According to Doherty, this kind of belief was fairly standard throughout the Roman world. If Papias can be believed - and/or Tacitus as well for that matter -- then it presents a very small window for Paul mythicism to turn to historicism, esp in a world where a Doherty-Pauline belief was supposed to be fairly standard.
Not really, and I often think Doherty has somewhat overstated the pervasiveness of this belief among the general public in the Roman Empire. Among philosophers and religious mystics it does seem quite common, as evidenced by the persistence of gnostic beliefs into the 2nd and 3rd centuries. But it also seems logical to assume that there were plenty of people who were unschooled in Hellenistic philosophy or came from other belief systems and traditions. You had a vast empire that was far from homogenous, was mostly religiously tolerant, and in which worship of the Greek/Roman pantheon was predominant.

Doherty is aware of Tacitus writing in 115, and since he doesn't consider Ignatius writing in 107 to be a problem for historicism, it's unclear to me why Tacitus should be. He fully accepts that there are apparently some Christians by this time who regard Mark, or what they've heard about Mark, as historical. This hardly means that ALL Christians at this time regarded Mark as a literal, historical account, or were even aware of Mark. That view still seems limited and embryonic at this stage. Near-universal acceptance of Jesus' historicity doesn't seem to occur until late in the 2nd century.

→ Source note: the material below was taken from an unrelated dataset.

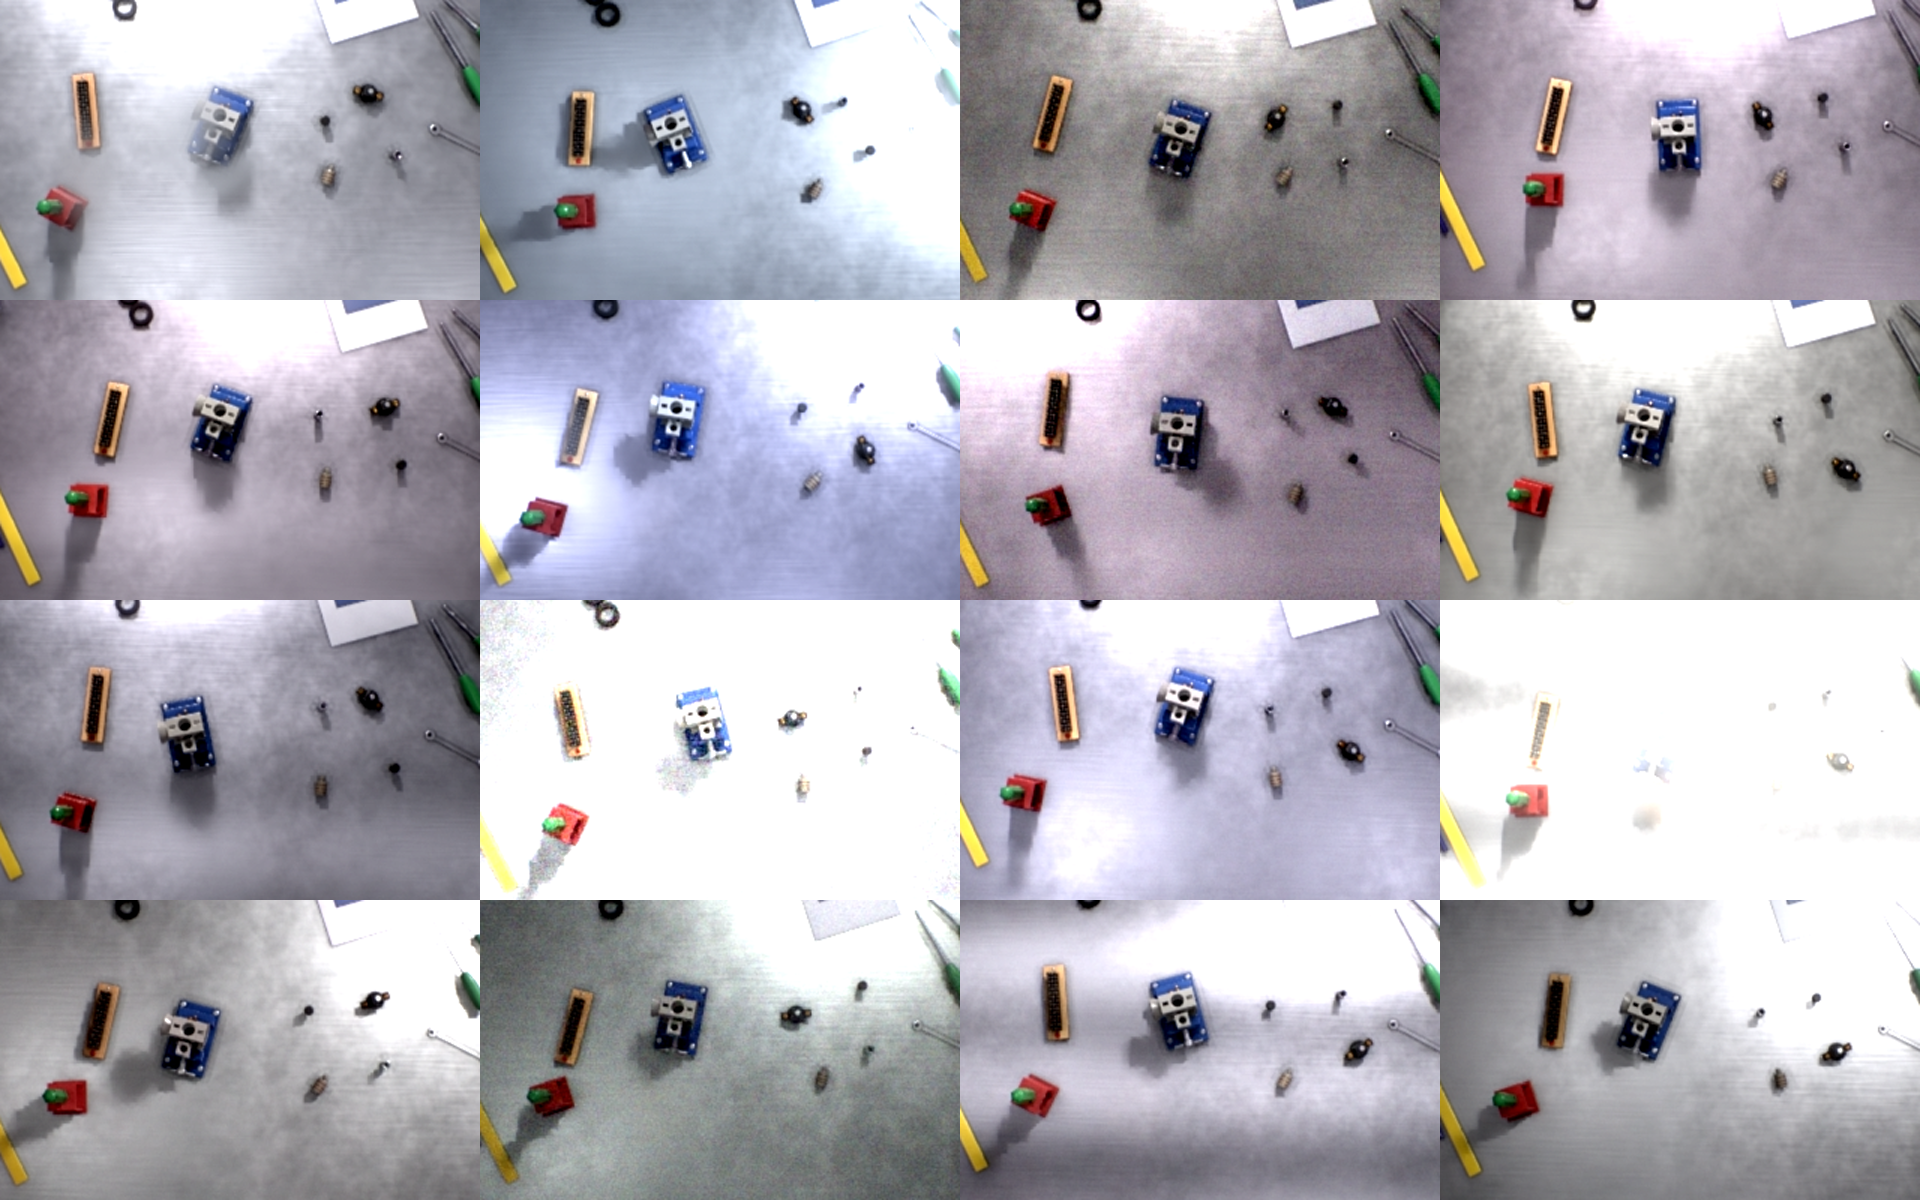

By the early 2nd century you could have many people, relatively unfamiliar with Greek philosophy, Jewish midrash, and so on, receiving their first exposure to Christian ideas through Mark. Reading Doherty's article "The 2nd Century Apologists," many of the high-minded Christian philosophers and apologists of the period seem unaware of, uninterested in, or barely tolerant of, emerging expressions of Christianity holding that Jesus was historical.